// A new concept

Smartphone-Based Neurobehavioral Testing in the Blink of an Eye

An app that turns an ordinary mobile phone into a device for conducting neurobehavioral evaluations could make it easier and more cost-effective to diagnose neurological disorders. 

BlinkLab enables remote neurobehavioral testing in children and adults to aid in the diagnosis and treatment of neurological disorders such as schizophrenia, autism, and attention deficit hyperactivity disorder. Furthermore, the app can be used in neuroscience and psychology research to study fundamental mechanisms underlying learning and memory formation.

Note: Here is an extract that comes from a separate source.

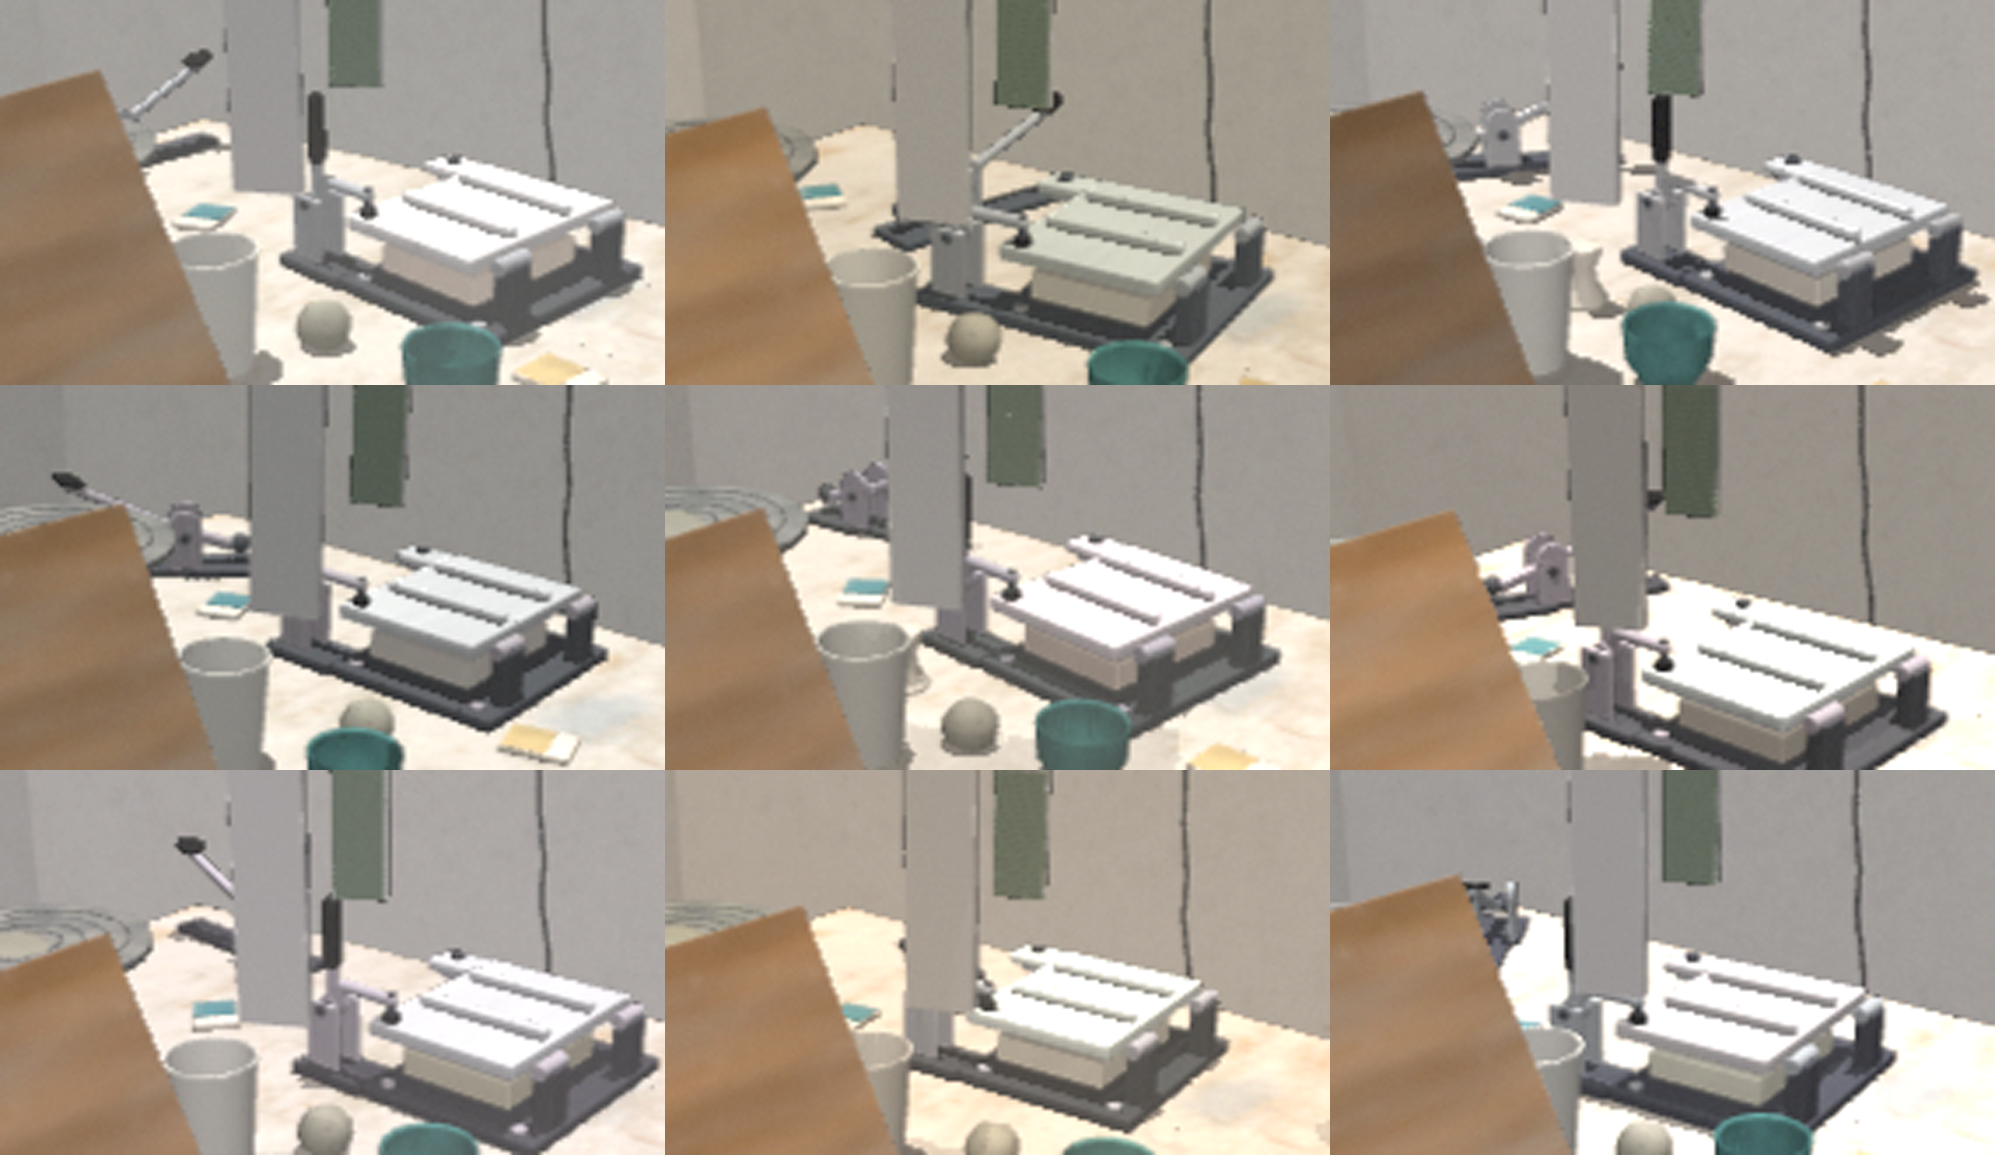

"This app is easy to operate, substantially reduces the costs of studies, and produces reliable and reproducible results."

Prof. Samuel S.-H. Wang
Princeton University

 

In the past, these tests required specialized hardware in a permanent lab environment with considerable face-to-face interaction between the researcher and participant. Using the Blinklab smartphone app, users can perform neurobehavioral tests remotely using their own cell phones. It is user-friendly, especially for infants and autistic patients, since no face attachments are needed and it provides easy instructions for performing the tests in the comfort of the subject’s home.

A healthcare professional or researcher can program experiments that are then selected by the user from a list on the smartphone. This data can be securely shared and analyzed by healthcare professionals or researchers.

During a typical evaluation, the user watches an entertaining movie or plays a simple video game on the smartphone, while the smartphone delivers short visual and auditory stimuli in specific patterns, which lasts about 10-20 minutes. Using state-of-the-art machine-vision algorithms, BlinkLab will measure the motor and emotional responses of the user to these stimuli. For most experiments, the main focus will be on eye movements and eye blinks. Through these algorithms, BlinkLab can provide a behavioral assessment of specific movements and behaviors captured in video frames.